The economy remains in serious condition and quantitative easing is the IV drip that helps to keep the vitals stable, even if it means raising the value of some of those vital signs… because they threaten to drop to dangerous levels.
seascraper says
It doesn’t sound like you disagree, you just think this psychological experiment is a good idea. I have heard the Democrats arguing on TV that Obama is doing a great job because the DJIA is at 13,000. Do you agree that those gains are maybe 95% due to changing the price tag, and very little due to growth in the companies listed on the DJIA?
HR's Kevin says
There has been plenty of actual growth in the various companies that make up the Dow. What is your evidence to the contrary?
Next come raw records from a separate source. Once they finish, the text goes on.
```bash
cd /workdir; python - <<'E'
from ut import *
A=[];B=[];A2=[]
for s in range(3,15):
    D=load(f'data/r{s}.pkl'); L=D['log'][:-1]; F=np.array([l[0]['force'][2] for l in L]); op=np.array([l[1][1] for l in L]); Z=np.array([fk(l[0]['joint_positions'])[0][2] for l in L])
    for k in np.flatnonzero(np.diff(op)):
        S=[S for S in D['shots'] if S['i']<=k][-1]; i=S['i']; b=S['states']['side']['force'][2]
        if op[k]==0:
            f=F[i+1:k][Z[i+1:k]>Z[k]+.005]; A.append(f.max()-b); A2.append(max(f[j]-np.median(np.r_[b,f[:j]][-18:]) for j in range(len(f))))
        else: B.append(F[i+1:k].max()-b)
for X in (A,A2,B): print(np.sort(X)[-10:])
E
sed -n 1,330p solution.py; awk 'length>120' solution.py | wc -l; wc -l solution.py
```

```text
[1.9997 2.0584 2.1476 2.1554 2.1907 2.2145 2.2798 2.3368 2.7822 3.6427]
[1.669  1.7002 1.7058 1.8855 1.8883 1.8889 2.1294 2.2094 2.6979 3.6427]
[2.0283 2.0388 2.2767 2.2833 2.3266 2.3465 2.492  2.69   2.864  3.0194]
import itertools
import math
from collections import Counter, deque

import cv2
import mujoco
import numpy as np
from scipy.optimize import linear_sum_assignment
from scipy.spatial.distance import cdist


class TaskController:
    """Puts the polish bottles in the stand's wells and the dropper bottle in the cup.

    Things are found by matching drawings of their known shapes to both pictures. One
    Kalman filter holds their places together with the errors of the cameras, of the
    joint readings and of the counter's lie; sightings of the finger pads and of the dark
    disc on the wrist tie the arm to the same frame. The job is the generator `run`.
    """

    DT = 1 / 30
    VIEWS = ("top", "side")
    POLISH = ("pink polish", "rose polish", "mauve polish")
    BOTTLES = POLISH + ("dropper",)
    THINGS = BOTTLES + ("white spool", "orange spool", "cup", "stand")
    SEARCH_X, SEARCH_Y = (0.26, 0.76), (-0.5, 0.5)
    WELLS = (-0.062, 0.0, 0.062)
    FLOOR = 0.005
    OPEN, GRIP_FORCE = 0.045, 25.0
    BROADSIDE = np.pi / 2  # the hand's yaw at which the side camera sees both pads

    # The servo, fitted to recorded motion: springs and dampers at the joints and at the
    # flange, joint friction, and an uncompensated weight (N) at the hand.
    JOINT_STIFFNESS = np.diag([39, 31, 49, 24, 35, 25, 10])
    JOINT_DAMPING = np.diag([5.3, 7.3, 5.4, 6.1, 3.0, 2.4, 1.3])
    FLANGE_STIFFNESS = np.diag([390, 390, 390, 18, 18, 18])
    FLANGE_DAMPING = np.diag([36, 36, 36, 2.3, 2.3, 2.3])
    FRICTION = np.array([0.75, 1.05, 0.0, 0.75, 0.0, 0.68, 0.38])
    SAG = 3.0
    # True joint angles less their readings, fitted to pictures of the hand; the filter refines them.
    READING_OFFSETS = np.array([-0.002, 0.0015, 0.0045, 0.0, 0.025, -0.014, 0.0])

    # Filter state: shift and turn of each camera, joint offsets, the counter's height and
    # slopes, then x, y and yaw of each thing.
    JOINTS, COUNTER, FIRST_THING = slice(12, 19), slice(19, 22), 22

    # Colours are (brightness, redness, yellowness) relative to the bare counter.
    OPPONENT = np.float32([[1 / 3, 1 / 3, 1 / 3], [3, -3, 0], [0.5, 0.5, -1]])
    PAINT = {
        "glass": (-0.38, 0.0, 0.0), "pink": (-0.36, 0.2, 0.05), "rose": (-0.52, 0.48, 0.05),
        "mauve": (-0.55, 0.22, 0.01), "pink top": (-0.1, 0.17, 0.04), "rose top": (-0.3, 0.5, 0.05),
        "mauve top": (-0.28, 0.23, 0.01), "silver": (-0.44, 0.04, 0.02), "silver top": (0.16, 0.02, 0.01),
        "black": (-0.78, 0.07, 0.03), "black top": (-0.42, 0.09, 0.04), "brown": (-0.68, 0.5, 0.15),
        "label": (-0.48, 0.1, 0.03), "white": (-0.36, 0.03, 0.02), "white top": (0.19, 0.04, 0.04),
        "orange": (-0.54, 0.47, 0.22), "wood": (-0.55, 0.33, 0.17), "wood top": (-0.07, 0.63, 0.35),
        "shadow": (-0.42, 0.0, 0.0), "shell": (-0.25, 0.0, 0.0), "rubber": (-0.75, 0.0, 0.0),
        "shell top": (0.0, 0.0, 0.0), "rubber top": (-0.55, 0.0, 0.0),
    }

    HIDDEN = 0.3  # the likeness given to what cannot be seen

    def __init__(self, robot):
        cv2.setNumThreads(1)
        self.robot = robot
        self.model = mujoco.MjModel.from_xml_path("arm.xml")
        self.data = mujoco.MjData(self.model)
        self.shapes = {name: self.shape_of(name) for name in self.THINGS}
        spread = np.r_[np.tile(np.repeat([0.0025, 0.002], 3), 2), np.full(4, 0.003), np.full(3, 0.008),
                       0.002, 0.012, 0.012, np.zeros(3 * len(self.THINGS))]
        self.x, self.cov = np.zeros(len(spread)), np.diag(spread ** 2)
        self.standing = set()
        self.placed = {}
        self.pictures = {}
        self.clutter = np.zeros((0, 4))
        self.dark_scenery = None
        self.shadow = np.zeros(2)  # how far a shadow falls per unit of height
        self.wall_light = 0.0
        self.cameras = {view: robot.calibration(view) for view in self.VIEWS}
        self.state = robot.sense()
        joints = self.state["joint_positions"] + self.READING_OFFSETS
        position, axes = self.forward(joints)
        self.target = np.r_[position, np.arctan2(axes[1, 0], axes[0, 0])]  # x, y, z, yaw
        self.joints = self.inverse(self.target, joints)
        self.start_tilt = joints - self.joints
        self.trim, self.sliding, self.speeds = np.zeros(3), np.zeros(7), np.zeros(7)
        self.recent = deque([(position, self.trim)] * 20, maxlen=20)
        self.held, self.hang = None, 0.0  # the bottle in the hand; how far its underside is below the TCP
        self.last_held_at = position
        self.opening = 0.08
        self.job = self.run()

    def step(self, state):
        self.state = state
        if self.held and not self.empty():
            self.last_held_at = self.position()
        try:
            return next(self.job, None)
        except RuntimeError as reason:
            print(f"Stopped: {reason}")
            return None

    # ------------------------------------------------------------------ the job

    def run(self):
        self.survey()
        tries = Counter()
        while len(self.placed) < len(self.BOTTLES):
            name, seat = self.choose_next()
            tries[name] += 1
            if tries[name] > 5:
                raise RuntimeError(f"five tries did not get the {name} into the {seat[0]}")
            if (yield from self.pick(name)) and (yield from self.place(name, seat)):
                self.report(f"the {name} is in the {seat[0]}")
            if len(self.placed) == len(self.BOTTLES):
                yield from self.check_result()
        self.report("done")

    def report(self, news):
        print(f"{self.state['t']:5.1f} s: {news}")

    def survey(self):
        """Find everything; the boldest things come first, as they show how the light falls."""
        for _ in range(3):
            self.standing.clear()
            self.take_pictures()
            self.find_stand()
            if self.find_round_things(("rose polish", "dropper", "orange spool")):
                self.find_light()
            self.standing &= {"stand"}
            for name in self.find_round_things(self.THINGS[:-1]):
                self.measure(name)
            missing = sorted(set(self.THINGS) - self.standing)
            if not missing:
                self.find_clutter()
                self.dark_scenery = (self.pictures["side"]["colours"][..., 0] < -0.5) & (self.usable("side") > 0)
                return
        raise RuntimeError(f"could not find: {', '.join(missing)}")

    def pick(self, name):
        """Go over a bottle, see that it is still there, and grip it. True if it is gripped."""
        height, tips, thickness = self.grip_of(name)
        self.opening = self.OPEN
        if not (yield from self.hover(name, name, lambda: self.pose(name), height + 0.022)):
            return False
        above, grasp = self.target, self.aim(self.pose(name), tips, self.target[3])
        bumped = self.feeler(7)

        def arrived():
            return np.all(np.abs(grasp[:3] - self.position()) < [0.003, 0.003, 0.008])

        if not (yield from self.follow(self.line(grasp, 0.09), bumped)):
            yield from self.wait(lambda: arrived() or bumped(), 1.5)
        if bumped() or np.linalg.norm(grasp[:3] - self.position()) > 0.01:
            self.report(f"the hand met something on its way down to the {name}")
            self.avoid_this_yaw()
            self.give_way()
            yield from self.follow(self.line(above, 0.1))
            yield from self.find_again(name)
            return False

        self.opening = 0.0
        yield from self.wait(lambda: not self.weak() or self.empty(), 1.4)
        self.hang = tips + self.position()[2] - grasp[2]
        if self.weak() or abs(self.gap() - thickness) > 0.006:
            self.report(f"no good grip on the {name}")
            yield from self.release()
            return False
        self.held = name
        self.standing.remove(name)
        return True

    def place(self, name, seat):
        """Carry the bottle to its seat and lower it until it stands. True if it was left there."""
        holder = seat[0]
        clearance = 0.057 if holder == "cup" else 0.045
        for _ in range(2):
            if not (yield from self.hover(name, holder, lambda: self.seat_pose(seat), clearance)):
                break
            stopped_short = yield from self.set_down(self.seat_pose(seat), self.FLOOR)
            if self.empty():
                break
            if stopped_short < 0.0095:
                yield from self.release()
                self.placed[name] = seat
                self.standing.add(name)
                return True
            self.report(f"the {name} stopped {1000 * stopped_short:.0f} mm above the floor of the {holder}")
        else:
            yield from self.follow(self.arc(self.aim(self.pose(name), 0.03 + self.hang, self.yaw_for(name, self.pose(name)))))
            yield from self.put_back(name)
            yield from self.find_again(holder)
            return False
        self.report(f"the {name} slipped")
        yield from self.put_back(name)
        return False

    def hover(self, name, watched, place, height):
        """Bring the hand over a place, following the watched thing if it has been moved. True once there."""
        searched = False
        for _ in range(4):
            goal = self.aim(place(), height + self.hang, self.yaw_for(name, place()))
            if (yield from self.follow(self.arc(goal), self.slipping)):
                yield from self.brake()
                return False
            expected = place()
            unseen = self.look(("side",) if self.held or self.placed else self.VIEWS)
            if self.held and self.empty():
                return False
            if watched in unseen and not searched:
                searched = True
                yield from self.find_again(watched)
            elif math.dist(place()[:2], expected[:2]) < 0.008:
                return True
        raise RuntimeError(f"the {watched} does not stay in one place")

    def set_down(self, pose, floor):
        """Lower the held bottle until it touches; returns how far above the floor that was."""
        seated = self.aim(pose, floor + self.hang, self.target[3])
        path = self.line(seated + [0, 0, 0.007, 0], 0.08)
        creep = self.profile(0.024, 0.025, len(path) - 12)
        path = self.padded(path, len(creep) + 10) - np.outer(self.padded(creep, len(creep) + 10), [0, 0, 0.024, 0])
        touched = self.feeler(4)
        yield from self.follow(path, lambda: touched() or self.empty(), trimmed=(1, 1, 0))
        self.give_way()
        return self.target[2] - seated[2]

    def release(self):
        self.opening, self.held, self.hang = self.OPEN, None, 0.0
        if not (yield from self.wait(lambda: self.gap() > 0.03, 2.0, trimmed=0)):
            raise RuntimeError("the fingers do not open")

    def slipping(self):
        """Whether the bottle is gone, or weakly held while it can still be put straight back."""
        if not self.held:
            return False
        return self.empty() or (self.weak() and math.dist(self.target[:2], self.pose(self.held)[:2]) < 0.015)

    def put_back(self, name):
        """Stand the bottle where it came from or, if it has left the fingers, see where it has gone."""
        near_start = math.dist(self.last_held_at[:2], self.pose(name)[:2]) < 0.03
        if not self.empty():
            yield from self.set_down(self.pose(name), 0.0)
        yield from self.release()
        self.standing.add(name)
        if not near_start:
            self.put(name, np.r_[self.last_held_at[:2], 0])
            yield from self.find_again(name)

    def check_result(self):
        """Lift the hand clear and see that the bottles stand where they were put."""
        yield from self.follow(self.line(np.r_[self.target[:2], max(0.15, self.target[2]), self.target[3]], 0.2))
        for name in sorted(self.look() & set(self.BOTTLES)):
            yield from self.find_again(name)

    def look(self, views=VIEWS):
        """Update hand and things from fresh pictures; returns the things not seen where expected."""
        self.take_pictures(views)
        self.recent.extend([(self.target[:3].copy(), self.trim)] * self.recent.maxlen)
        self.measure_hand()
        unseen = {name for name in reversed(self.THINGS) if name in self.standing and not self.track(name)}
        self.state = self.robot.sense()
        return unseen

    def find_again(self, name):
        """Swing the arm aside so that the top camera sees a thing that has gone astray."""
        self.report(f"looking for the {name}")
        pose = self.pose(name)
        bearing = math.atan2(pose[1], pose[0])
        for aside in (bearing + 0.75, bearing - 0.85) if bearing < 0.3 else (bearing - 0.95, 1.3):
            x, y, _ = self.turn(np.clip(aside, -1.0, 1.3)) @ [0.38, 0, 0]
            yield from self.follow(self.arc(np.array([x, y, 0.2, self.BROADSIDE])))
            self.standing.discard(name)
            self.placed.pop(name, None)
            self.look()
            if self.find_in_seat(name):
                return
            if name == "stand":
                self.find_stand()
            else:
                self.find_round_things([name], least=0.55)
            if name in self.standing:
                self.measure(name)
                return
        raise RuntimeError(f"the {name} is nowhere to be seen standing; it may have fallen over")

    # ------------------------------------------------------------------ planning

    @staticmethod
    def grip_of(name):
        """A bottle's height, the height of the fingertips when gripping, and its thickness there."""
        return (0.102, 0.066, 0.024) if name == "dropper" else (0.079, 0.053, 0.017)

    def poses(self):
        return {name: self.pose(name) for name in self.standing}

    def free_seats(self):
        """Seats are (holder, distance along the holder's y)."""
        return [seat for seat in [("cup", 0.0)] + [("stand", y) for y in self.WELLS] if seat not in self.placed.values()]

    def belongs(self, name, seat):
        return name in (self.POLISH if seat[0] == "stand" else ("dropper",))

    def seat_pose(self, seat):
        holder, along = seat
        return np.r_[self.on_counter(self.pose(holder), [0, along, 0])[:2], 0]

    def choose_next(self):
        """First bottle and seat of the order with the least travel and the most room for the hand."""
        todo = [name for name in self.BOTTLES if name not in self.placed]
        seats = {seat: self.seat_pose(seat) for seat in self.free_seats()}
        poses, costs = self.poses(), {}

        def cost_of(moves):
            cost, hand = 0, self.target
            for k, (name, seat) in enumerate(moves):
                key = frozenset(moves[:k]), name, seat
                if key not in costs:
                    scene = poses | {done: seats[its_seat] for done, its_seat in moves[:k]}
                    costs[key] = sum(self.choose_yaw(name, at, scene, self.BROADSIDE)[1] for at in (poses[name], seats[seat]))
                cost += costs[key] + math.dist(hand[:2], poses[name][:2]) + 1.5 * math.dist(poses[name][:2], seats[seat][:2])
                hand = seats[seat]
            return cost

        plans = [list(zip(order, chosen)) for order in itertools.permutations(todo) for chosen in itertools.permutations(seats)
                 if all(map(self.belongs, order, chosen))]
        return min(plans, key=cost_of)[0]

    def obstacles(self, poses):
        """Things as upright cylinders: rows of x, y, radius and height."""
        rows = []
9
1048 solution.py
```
Having said that, I think the main reason for giving Obama credit for good stock market performance is that the Republicans were trying to use a sinking market to blame Obama. If you are going to play the “pin the falling stock market on the President” game, you can’t reasonably complain when it goes the other way.
goldsteingonewild says
Take a blue-chipper like XOM. Trading just 9 times earnings!
Or an insurance company, like AFLAC. 8 times earnings.
That’s not just some duck quacking. Those are real profits.
merrimackguy says
This economy is not working out for you.
If you want to borrow money, then things are great.
There’s only so much borrowing that can be done though, and debt can’t be repaid without positive cash flow in your life, something many people do not have.
Big crash coming up. Most likely post-election.
kbusch says
I have no idea how you make this prediction and why it is even reasonable. Historical precedent?
merrimackguy says
there is nothing (historical factors) supporting current stock prices. volume is at very low levels. two of many indicators.
seascraper says
The low rates are out there, but nobody is qualified to get them.
merrimackguy says
housing seems to be moving somewhat.
people are buying cars
but yes, the easy qualifying days are in the past.
johnd says
I think 2013 is going to be a terrible year, worse than the last few and maybe worse than 2008. Europe is going to crash badly and their possible options are evaporating daily. When Europe goes we will be right behind them.
I really don’t think it will matter who wins in November. State and local governments will be taking a beating as well, some getting taken out completely, including far more bankrupt localities. There are hundreds on the brink right now so it won’ take much to send them spiraling.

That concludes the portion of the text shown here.